The guy on the phone said something rude to the guy who had jumped the line (both were Americans), and he wouldn’t get off the phone when the guard asked him again, so she said “Hey I need some reinforcements here,” and four or five guards appeared to sort things out. It was determined that the line-jumper had indeed jumped the line so they gave him “preferential treatment” and walked him across for some further interrogation. My line started moving again, I presented my passport, she asked if I was bringing anything back, I said no, she let me through and I made a beeline for the trolley.

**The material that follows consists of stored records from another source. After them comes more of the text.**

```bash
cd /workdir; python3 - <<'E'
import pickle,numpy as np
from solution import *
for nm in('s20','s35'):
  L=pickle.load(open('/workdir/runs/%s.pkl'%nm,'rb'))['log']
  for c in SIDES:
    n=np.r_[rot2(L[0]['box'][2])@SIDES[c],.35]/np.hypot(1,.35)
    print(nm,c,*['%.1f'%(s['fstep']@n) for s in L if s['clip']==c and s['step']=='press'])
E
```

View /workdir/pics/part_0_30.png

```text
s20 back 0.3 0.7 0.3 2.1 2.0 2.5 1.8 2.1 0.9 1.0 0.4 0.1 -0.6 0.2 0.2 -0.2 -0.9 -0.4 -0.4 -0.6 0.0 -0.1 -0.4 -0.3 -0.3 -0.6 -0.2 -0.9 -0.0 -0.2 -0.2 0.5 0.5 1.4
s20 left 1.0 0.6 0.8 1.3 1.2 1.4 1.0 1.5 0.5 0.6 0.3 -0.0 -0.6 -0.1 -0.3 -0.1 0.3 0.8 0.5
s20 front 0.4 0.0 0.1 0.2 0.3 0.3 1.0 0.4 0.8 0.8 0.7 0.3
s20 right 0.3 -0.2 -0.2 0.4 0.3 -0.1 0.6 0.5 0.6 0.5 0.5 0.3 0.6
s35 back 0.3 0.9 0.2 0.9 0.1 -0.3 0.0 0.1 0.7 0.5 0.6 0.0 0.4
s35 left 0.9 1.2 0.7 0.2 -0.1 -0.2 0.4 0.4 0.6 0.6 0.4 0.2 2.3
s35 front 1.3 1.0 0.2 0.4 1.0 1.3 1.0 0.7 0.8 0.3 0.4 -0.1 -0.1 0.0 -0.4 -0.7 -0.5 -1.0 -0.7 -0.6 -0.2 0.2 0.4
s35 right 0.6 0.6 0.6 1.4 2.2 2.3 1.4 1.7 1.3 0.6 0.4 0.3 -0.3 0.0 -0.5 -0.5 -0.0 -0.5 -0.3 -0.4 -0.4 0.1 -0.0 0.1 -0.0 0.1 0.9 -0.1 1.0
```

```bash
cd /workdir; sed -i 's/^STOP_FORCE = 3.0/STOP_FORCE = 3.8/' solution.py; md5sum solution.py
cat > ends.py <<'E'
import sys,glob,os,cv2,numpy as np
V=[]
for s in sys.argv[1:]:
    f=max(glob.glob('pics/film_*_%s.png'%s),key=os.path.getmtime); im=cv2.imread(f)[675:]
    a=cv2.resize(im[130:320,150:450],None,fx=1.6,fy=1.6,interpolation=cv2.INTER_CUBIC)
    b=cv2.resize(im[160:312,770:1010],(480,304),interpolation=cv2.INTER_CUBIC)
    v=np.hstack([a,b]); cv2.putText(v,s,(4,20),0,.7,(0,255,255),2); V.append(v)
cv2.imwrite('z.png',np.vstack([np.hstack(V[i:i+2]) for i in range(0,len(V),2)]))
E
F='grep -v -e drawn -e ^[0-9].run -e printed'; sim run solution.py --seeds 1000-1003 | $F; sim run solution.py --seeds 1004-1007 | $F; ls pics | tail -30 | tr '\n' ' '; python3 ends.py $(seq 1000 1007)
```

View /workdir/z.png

Long story short (okay, not so short), I made it back to the hotel by 3:15, got my bags by 3:25, got a cab for the 10-minute airport ride and cleared security by 3:55. Time to spare! I’m writing this on the plane and will post it later tonight. When the flight attendant offered me a beer for $4, I said yes. It is cold and tastes wonderful.

3 comments:

Maureen Kelleher said...

Oh, wow--felicidades, Patrick!

That sounds like a worthwhile adventure.

I had a fine torta myself in Mexico City, but as I recall the menu at that torta place, veggie options would have been pretty limited--maybe you could get a cheese only.

Anonymous said...

Great story, Dad. I had fun reading it. I'm glad your presentation was well received, and that you took advantage of the opportunity for an adventure. It would of been pretty funny though if you had to make that phone call to Mom.

Patrick Barry said...

Well, yes, that call would have been awkward, but Mom would have laughed about it . . . later.